大谷翔平選手が大活躍。
野球に関心のない愚妻でさえ、
「よく打つわねぇ」
薬の副作用で弱々しい声ながら、感心している。
しかし、こうもホームランを打つと、打つのが当たり前になってきて、凡打すると観戦する私たちはガッカリである。
打てなければ、「打てない」というプレッシャーがあり、ポンポン打てば打ったで、「打たなければ」というプレッシャーがあるだろう。

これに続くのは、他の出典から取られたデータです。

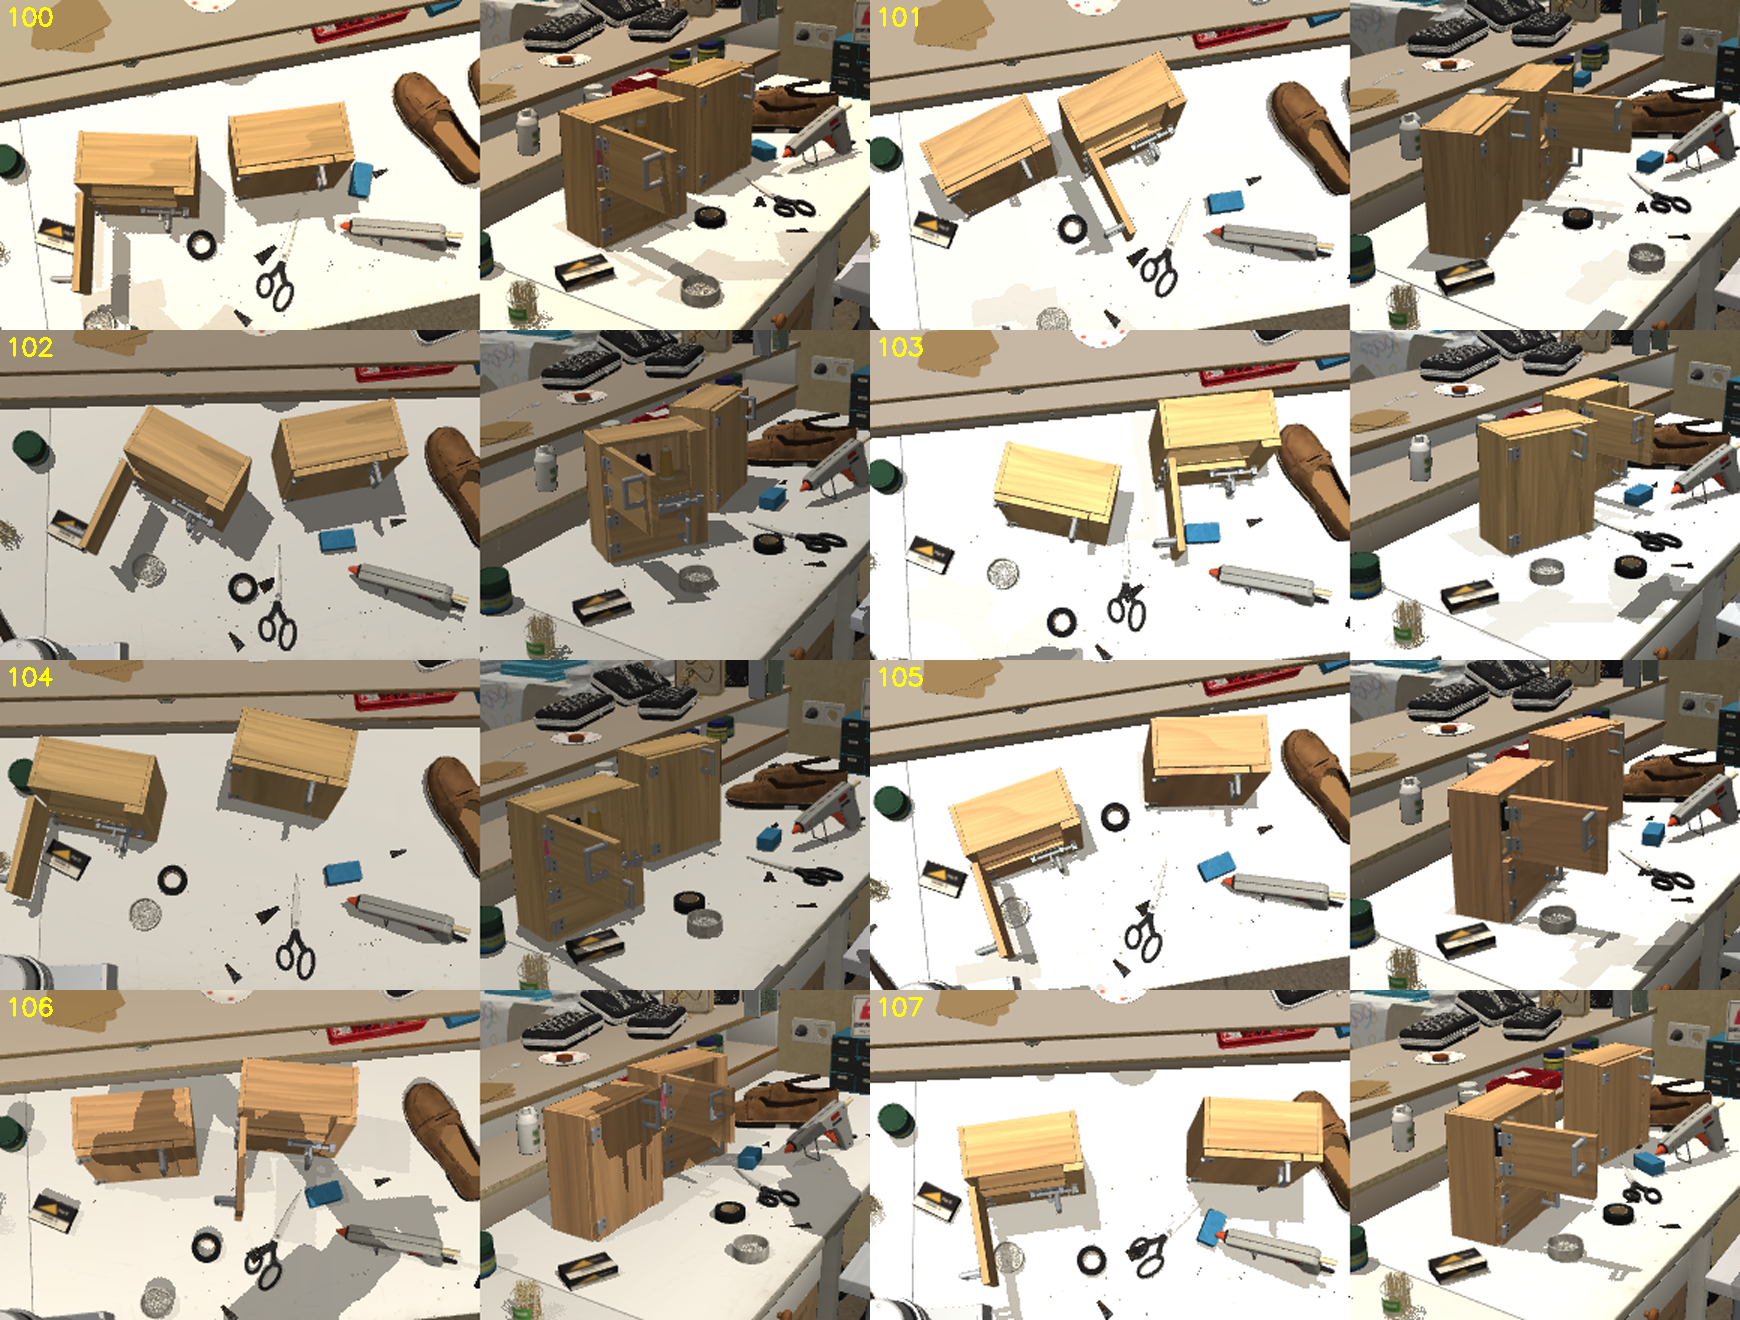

どっちに転んでも日々プレッシャーとの戦いということになる。
週刊誌記者時代、売れっ子タレントを取材すると、
「忙しすぎて自分の時間がない」
と不満をもらす。
しかし、「忙しすぎて自分の時間がない」ほどの売れっ子になることを夢見て頑張ってきたのではないか。
夢が達成されると一転、達成された夢に不満が出る。
人間というのは何とも身勝手なものだと、当時は思ったものだ。
だが、最近はいささか見方が変わってきて、
「身勝手であることが人間の証」
と思うようになった。
「大谷選手はすごいねぇ」
と称賛する私たちも、大谷選手が打てなくなると、
「ダメだねぇ」
たちまち手のひらを返すことだろう。
身勝手なものだ。
かつて劇画作家の故梶原一騎さんが、
「いいか、世間ほど残酷なものはないんだぞ。人気があるときは凧のように高く高く揚げておいて、ちょっとつまずくと一気に地面に叩き落とす」
そんなことを語ってくれたことがある。
広末某とキャンドル某がメディアの大バッシング。
評判とはつまり胴上げ。
掛け声とともに空中高く放り上げておいて、一斉に手をひっこめるのだ。
マッチポンプが世間。
そんなものに一喜一憂するかかれ。
我が道をいけばいいのだ。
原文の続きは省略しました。